Ex. to pneuma opou yelei pnei Jn.3:8
le vent souffle où il veut

Ex. ek thv Galilaiav profhthv ouk egeiretai Jn.7:52 cf. Mt.7:7
il n'est pas émergé de prophète de la Galilée (indicatif passé)

Voir aussi Ja.3:3-12 où la langue est comparée à ce qui se produit dans la nature.

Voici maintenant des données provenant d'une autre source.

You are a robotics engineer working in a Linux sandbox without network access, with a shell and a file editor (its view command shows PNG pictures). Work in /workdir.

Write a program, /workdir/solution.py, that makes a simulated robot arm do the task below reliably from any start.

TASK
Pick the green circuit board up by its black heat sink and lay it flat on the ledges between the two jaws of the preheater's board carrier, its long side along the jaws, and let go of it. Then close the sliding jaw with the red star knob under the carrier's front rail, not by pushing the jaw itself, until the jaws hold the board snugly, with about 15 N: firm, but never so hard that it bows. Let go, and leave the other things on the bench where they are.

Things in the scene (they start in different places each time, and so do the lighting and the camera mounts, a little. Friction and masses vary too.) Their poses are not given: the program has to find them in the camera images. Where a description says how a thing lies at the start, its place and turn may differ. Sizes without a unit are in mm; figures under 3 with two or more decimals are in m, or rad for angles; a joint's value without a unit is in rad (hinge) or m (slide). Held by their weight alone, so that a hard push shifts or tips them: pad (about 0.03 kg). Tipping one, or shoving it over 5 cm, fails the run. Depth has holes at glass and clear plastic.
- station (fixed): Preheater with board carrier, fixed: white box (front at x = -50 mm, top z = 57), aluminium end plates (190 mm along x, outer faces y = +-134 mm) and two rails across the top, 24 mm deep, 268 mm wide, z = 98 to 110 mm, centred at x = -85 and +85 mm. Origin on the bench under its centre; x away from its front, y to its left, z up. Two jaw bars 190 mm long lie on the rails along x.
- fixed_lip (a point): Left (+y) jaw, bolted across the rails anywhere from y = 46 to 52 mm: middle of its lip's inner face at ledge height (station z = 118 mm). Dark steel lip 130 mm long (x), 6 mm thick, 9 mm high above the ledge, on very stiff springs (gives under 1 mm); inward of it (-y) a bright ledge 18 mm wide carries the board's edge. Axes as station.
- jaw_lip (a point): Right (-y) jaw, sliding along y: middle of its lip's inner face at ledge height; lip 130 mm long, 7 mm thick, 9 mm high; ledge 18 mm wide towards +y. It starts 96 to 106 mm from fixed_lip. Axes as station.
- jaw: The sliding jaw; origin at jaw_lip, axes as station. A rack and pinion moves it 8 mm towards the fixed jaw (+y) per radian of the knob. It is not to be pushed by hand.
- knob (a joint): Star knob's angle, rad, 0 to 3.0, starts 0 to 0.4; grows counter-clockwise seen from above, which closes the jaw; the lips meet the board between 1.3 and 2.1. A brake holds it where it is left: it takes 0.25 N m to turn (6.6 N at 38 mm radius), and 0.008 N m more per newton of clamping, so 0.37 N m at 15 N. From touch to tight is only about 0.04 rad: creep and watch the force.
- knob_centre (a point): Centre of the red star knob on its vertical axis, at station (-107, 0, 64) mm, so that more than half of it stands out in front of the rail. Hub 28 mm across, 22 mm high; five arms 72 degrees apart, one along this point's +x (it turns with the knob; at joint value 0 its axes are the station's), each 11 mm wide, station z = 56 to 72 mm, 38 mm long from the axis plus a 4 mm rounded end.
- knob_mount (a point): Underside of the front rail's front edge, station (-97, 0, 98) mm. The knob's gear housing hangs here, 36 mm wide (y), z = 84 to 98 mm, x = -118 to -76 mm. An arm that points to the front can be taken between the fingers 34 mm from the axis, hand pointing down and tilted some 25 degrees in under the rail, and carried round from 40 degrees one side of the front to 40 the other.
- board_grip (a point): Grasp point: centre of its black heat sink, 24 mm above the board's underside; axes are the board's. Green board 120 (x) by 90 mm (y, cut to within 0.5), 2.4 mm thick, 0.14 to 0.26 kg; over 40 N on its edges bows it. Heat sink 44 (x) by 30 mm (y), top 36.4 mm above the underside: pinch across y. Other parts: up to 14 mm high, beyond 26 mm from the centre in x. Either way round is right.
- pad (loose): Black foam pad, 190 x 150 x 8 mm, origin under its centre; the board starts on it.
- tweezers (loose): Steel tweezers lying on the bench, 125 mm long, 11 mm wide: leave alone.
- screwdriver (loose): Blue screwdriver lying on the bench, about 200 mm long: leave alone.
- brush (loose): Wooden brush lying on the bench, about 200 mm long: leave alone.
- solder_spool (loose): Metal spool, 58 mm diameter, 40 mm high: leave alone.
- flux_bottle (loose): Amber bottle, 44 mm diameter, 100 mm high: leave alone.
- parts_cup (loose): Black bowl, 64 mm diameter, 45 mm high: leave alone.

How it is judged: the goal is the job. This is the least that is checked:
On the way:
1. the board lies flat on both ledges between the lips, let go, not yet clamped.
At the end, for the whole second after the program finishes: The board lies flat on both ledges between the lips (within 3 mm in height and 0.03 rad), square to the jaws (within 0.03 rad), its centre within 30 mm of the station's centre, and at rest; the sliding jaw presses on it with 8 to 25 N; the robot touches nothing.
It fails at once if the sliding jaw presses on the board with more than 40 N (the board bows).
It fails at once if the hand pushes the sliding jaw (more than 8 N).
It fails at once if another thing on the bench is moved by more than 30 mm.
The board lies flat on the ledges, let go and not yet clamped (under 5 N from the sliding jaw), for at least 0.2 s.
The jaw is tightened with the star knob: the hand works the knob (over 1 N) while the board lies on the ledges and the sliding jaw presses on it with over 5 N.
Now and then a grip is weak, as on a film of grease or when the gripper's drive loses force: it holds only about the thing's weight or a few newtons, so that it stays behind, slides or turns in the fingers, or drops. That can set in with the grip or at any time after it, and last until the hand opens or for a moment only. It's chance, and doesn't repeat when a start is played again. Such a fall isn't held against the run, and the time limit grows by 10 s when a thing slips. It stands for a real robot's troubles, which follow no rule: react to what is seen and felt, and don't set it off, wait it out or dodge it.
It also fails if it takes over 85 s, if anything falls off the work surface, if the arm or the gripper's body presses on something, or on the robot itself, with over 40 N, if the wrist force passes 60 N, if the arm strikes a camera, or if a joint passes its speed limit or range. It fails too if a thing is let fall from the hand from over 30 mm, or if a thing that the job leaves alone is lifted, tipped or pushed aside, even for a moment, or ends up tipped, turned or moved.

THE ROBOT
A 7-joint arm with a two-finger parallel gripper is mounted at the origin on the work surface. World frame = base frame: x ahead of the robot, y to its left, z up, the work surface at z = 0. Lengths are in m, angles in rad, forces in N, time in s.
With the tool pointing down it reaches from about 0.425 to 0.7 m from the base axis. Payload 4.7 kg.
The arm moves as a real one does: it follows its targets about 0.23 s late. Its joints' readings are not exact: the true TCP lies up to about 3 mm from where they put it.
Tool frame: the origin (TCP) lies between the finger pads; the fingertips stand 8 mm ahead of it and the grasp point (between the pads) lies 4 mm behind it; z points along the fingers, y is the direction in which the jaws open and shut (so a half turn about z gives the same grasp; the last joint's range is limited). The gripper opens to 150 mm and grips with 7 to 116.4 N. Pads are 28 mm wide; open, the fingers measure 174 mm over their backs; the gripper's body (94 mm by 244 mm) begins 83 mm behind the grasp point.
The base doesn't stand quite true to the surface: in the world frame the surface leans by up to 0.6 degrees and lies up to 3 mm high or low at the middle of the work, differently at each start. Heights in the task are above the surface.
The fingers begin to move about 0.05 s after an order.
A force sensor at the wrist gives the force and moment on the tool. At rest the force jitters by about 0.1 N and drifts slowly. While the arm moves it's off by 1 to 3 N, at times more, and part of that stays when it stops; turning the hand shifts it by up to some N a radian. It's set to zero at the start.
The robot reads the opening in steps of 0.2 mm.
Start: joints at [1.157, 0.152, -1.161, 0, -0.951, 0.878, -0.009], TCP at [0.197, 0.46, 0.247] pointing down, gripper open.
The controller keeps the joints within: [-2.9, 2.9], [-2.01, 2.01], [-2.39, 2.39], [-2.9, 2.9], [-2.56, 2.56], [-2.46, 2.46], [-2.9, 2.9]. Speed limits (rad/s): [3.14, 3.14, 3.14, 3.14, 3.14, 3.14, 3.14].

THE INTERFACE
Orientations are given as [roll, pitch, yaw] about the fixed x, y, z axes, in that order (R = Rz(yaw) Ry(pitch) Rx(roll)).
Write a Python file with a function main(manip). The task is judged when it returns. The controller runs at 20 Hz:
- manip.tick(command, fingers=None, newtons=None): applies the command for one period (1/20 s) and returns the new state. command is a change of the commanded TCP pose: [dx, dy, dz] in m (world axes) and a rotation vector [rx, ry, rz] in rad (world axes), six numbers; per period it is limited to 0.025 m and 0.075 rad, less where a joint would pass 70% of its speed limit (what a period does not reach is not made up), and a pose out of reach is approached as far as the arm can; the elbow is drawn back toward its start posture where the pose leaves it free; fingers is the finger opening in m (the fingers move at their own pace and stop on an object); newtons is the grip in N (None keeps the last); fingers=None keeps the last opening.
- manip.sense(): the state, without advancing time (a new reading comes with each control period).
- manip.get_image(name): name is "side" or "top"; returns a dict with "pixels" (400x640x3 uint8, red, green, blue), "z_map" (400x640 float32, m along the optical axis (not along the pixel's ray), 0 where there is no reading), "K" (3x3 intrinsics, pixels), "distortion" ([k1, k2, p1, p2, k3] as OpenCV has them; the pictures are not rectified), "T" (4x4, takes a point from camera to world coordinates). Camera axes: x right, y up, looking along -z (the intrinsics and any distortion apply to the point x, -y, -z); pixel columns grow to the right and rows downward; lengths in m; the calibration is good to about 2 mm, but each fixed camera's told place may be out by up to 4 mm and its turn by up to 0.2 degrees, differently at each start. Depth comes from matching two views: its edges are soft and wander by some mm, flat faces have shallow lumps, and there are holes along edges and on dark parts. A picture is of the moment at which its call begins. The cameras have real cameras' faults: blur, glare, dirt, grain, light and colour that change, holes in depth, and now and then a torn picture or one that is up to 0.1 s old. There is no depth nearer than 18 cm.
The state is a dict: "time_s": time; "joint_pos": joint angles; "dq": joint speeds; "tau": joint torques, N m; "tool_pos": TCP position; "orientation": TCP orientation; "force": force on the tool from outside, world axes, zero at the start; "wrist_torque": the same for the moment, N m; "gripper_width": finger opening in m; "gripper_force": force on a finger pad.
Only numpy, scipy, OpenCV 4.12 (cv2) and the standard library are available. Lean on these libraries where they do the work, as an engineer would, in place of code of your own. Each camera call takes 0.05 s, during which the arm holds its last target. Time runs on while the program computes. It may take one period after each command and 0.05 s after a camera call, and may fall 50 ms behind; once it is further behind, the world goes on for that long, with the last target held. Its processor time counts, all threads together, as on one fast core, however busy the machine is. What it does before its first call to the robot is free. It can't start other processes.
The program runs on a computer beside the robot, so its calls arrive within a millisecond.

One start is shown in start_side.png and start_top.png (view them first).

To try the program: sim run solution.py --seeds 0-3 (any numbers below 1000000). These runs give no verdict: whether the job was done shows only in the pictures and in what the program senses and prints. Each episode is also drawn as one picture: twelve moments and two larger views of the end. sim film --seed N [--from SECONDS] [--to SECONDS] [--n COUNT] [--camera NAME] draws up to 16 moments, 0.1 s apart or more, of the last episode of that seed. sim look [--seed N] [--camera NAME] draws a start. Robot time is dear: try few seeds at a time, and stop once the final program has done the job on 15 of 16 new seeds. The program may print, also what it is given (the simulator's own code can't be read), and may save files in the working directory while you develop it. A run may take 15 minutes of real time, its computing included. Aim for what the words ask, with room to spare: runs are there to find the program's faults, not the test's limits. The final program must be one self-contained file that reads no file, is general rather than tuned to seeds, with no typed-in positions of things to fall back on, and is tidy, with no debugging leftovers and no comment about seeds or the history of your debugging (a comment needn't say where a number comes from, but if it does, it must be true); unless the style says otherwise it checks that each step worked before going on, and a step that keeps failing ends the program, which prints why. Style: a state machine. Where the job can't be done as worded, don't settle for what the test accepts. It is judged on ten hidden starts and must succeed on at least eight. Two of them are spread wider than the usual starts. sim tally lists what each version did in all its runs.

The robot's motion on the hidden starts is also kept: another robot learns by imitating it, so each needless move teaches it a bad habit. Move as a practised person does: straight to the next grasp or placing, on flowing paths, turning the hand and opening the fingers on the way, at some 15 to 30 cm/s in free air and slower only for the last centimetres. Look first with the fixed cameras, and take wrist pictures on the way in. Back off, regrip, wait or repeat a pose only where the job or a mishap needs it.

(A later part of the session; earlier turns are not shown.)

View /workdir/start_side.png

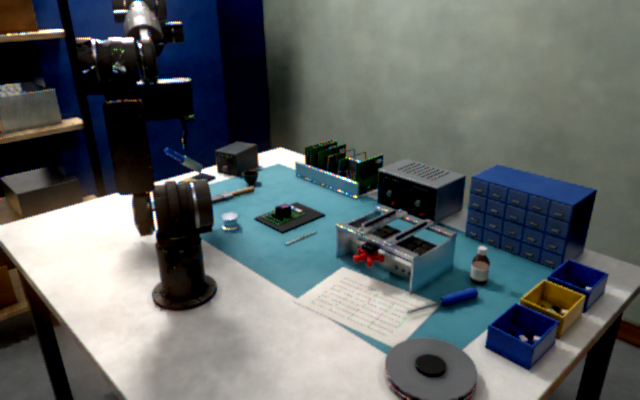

5. Présent pour une action intemporelle, sans considération de temps.

Porter le décrit ainsi:

Cet usage est réservé pour les occasions où la question de temps n'entre tout simplement pas en ligne de compte. L'événement décrit est vu en dehors des considérations temporelles. Par exemple, cet usage est particulièrement fréquent dans des affirmations qu'on retrouve dans des propositions théologiques ou mathématiques. Puisque l'aspect verbal n'est pas une catégorie attachée au temps, il pourrait être soutenu que chaque utilisation d'un verbe en grec est intemporelle, puisque l'usage de la forme verbale en elle-même et par elle-même ne dit rien de spécifique par rapport au temps de l'action. En dépit de cette vérité, et puisque dans plusieurs contextes variés on retrouve des indications à des références temporelles, il est préférable de réserver cette catégorie pour des exemples spécifiques où le temps n'est pas un facteur. Les paraboles contiennent plusieurs exemples de cet usage intemporel de la forme de temps. Cet usage est souvent confondu avec le présent gnomique discuté dans la section précédente. Mt.5:14 ou dunatai poliv krubhnai epanw orouv keimenh (une ville placée sur une montagne ne peut être cachée) 2Co.9:7 ilaron ... dothn agapa o yeov (Dieu aime celui qui donne avec joie). Plusieurs passages de Paul pourraient être cités aussi, par exemple Ro.2:1-8.
Fin de la citation.

6. Périphrastique

Ex. ouk estin auth h sofia anwyen katercomenh Ja.3:15
cette sagesse n'est pas descendu d'en haut
(indicatif actif + participe moyen déponent)

A l'époque classique les temps périphrastiques étaient employés pour mettre l'emphase sur l'aspect duratif d'une action mais cet effet s'est en partie dissipé dans le Nouveau Testament et il est prudent de les interpréter en fonction de leur contexte au même titre que les autres verbes non composés. Le grec moderne préfère le temps simple ou le verbe être avec un adjectif.